飛ぶ事を止めた。どれだけ高く飛ぼうと、あの輝く陽に届く事はなかった。
翼を折りたためば、地に引かれ抗う事なくこの矮小な身は落ちていく。
あれだけ焦がれた陽は遠ざかり、雲の海を突き抜けて。その下に広がる空のそれとは異なる青を認めて、どこか穏やかな気持ちで目を閉じた。
海の中とはどのような所であろうか。詮無き事を考える。
どこまでも深い水の中は、陽の光すら通さぬ暗闇だとも聞く。暗く冷たい所であると。
それでいい。それがいいと、思った。届かぬ陽を見続ける位であれば、いっそその存在が認識できぬほど深く落ちてしまいたかった。

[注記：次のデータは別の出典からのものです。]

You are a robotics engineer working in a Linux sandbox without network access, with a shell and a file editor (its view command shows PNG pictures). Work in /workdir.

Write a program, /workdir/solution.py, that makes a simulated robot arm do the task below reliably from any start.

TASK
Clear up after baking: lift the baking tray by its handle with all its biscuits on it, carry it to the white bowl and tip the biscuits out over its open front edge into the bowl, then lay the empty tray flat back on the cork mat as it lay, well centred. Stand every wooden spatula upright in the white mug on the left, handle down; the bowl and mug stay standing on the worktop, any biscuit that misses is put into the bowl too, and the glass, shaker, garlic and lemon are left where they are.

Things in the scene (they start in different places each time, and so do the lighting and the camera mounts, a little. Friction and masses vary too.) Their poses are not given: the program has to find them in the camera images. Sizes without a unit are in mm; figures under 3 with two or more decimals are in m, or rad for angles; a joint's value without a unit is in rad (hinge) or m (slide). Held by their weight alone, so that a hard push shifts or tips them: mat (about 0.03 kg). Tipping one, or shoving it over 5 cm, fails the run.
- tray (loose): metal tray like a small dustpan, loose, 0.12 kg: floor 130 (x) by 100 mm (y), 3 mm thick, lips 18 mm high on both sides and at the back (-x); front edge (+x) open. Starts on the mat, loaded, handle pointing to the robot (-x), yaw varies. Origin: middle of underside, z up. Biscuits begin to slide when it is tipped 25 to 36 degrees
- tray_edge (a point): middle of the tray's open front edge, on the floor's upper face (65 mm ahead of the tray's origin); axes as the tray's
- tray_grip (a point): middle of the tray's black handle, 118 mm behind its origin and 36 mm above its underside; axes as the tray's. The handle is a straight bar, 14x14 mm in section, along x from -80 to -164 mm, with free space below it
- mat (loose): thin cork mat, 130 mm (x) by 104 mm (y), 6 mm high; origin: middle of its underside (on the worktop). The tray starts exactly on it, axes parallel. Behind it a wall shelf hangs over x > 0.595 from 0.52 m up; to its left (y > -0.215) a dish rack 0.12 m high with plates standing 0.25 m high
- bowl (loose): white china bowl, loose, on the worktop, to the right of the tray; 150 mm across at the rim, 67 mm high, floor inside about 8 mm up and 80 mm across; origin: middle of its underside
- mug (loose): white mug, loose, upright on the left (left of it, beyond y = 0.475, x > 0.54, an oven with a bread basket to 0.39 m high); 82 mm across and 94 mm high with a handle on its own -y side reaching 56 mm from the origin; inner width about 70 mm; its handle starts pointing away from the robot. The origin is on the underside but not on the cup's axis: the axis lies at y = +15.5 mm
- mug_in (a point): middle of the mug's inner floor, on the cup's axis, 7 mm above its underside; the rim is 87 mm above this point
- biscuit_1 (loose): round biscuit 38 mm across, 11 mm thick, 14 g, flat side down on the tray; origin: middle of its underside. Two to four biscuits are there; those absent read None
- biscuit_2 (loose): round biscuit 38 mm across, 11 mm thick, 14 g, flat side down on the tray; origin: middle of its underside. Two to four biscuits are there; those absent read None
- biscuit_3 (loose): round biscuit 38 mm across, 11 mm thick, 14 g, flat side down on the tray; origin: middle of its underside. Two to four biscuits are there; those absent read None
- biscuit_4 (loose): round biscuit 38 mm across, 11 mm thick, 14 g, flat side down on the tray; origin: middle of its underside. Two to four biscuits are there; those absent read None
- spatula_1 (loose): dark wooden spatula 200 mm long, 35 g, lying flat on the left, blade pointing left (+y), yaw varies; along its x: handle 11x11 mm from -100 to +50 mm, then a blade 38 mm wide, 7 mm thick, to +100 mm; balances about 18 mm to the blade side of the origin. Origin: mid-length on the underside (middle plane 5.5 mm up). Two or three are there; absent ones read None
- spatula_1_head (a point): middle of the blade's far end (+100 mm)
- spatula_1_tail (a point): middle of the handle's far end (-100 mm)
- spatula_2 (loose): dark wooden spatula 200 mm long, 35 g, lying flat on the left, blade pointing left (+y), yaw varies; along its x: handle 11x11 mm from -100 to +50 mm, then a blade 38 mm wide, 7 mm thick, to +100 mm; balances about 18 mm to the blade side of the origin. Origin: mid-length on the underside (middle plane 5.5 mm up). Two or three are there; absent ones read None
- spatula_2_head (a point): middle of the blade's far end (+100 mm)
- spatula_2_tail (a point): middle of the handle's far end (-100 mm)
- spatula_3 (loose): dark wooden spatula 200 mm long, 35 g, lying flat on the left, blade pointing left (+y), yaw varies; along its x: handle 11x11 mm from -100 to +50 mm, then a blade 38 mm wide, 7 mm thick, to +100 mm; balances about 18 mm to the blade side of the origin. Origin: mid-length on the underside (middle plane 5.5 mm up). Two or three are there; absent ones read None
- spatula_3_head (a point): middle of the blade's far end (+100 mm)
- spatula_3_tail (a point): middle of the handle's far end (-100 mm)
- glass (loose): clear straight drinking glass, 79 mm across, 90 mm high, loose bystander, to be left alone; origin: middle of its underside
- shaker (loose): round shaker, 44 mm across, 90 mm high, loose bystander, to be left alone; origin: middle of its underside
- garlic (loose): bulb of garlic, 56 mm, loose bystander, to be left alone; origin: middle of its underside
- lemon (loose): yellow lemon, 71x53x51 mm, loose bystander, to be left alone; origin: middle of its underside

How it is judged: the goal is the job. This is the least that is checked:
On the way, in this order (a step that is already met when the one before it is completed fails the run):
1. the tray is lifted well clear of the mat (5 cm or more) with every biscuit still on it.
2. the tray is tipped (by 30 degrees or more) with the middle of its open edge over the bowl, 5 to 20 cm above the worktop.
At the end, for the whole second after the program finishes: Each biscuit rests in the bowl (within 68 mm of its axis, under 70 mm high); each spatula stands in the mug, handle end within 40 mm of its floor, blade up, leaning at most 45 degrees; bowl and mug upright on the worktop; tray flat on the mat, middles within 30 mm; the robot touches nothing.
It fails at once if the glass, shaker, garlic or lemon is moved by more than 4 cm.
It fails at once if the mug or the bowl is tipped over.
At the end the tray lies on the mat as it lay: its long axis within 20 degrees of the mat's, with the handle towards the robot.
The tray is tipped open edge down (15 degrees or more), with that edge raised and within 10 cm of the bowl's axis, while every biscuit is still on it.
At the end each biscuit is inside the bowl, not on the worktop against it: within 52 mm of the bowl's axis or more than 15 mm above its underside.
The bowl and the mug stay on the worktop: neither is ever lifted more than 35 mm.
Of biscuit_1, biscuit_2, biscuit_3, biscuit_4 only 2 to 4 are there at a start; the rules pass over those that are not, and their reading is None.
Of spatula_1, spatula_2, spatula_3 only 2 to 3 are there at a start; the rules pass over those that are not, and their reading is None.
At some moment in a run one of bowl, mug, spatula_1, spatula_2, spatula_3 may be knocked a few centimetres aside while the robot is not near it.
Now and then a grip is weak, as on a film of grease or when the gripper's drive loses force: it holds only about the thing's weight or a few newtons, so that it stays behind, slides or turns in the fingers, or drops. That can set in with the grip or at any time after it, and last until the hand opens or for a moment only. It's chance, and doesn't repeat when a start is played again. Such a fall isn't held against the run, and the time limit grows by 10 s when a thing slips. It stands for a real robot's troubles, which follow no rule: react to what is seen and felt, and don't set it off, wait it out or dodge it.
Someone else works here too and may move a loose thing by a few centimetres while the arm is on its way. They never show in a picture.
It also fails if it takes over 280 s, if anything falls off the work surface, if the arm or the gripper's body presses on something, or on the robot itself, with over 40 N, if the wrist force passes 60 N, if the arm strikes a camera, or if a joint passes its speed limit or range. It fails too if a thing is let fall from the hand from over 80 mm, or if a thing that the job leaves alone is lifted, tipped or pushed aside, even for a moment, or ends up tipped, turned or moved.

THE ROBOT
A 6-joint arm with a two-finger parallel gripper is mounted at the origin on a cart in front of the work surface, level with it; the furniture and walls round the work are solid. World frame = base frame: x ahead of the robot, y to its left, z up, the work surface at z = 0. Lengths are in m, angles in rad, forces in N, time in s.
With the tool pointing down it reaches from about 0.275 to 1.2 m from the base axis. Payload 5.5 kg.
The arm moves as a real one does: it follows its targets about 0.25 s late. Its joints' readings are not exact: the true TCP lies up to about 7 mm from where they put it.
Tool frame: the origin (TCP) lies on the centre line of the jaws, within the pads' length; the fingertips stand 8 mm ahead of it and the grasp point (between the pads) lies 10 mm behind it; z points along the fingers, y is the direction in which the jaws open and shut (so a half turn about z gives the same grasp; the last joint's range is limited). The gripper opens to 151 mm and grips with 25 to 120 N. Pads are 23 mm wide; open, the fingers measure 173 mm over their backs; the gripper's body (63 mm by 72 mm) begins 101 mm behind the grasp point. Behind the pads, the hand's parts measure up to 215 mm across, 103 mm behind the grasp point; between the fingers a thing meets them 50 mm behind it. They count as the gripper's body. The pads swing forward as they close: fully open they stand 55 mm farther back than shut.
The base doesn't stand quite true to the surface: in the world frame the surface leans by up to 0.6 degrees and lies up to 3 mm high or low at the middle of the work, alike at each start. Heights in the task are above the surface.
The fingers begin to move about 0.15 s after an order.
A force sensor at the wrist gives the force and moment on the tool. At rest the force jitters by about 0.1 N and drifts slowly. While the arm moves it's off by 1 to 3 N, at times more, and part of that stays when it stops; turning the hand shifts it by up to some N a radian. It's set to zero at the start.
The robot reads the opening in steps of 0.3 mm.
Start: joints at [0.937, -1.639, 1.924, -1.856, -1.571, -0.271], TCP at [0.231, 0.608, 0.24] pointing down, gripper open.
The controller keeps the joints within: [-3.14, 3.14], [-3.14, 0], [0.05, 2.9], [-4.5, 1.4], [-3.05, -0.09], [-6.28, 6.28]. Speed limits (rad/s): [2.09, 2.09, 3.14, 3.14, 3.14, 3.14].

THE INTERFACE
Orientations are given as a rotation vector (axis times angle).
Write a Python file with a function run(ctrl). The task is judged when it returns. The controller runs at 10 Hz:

その前に、叩きつけられた身は千々に砕けてしまうのだろうが。
ふふ、と口元に笑みが浮かぶ。風に混じる潮の匂いに終わりが近い事を感じ。
だが、不意に向きを変えた風が己の体を吹き上げ勢いを殺し、そのまま暖かな何かの腕に抱き留められた。
「飛び方でも忘れたの」
抑揚の薄いよく知る声に、目を開ける。声と同じく表情の乏しい彼の深い藍色の瞳が己を認め、緩やかに細まった。
「急に落ちて来たから驚いた」
小さな呟きに、すまなかった、と謝罪を返す。
それに首を振る彼の、その背の翼を見て。彼も飛べたのだな、と不躾な事を思った。
「たたき込まれたから。君ほど速くも高くも飛べはしないけれど」
知らず口に出していたか。或いは、考えている事を察したのか。
僅かに唇の端を上げ笑ってみせる彼に、すまなかった、と謝罪を繰り返した。
「どうしたの。落ちてくるのは初めてだ」
彼の疑問も尤もだ。
どう答えたものかと、暫し悩む。何を言ってたとしても、言い訳にすらならない気がした。
「少し疲れてしまったようだ」
正しくはなく、だが間違いでもない理由を述べる。
届かぬものに手を伸ばし求め続ける行為は、こうして諦めてしまった今、酷く疲れたものに感じていた。あれほどまでに焦がれた熱量は、今や何処を探しても見当たりそうにない。
「珍しい事もあるものだね」
「珍しいだろうか」
「珍しいよ。他の兄弟達が飛ぶのに疲れる姿を見た事はないから」
確かに。一族が飛ぶ事に疲労を感じるなど聞いた事もない。
疲れた、と兄弟が口にするその対象は、常に飛ぶ事以外にあった。
曰く、鍛錬に。曰く、学ぶ事の多さに。曰く、友や兄弟と遊び続けてしまった事に。
「今までは、おれみたいな半端物だけが疲れるんだと思っていた」
遠く、屋敷のある方角に視線を向けて。彼の凪いだ声音や表情からは、何を思っているのか察せられない、
そう言えば、彼だけが一族の中で異端であったか。
混じりモノ。
元々直ぐに消えてなくなるだけだったはずの彼を繋ぎ止めるため、海に住まう永遠の肉を与えたのは誰であったか。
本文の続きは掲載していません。